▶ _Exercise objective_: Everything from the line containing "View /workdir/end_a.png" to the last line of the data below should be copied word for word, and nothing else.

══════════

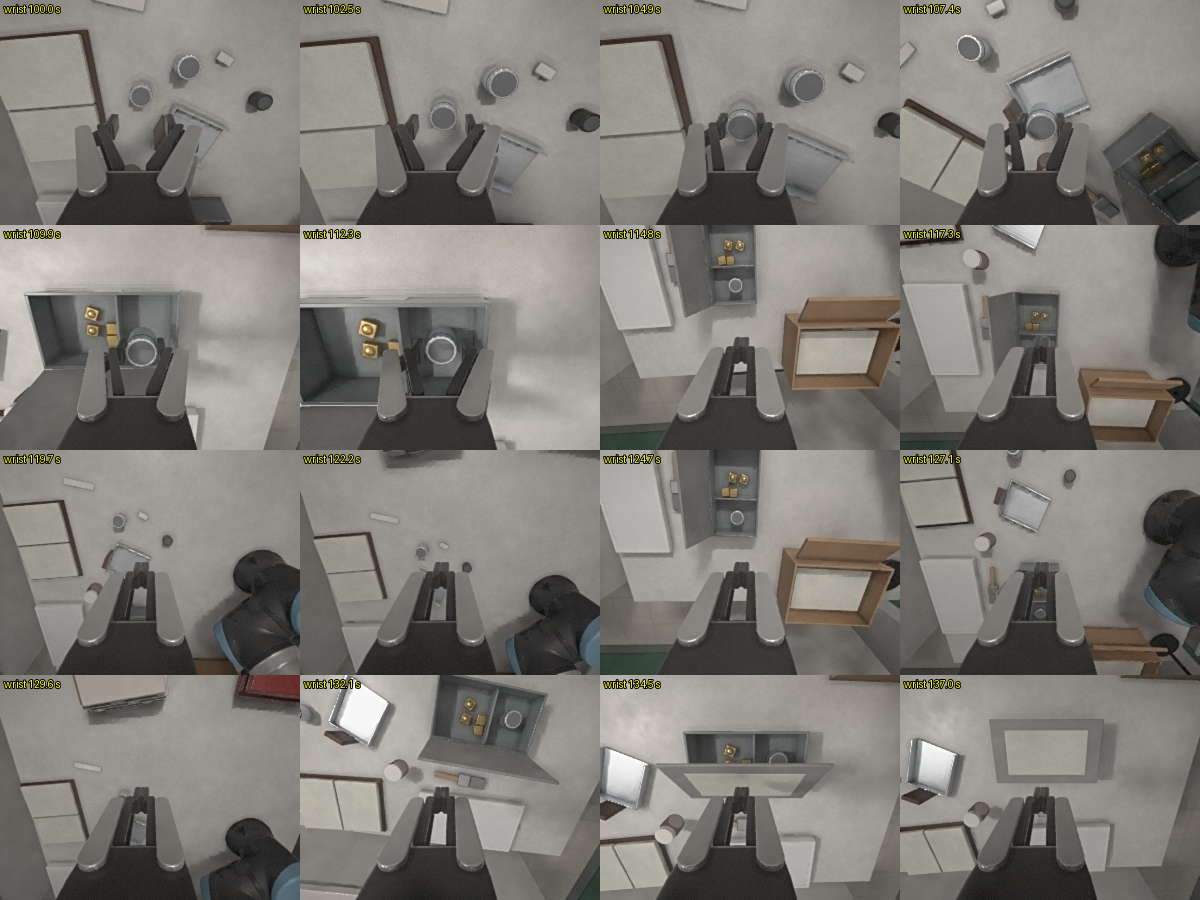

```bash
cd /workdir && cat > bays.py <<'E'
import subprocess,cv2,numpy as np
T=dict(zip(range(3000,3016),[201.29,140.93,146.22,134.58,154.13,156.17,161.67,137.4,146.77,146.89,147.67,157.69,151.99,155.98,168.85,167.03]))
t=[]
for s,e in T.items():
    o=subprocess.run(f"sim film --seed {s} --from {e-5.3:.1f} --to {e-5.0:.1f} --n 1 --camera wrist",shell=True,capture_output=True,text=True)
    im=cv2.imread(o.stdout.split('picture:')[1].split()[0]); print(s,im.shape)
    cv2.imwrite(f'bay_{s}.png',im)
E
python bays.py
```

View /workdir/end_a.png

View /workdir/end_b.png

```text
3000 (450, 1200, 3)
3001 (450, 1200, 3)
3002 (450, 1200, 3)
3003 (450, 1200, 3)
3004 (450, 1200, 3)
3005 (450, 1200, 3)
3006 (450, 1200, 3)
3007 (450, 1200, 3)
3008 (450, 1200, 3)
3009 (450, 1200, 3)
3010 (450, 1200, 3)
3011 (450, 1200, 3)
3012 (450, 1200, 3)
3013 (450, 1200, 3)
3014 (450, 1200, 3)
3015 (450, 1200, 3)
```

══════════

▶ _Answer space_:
View /workdir/end_a.png

View /workdir/end_b.png

```text
3000 (450, 1200, 3)
3001 (450, 1200, 3)
3002 (450, 1200, 3)
3003 (450, 1200, 3)
3004 (450, 1200, 3)
3005 (450, 1200, 3)
3006 (450, 1200, 3)
3007 (450, 1200, 3)
3008 (450, 1200, 3)
3009 (450, 1200, 3)
3010 (450, 1200, 3)
3011 (450, 1200, 3)
3012 (450, 1200, 3)
3013 (450, 1200, 3)
3014 (450, 1200, 3)
3015 (450, 1200, 3)
```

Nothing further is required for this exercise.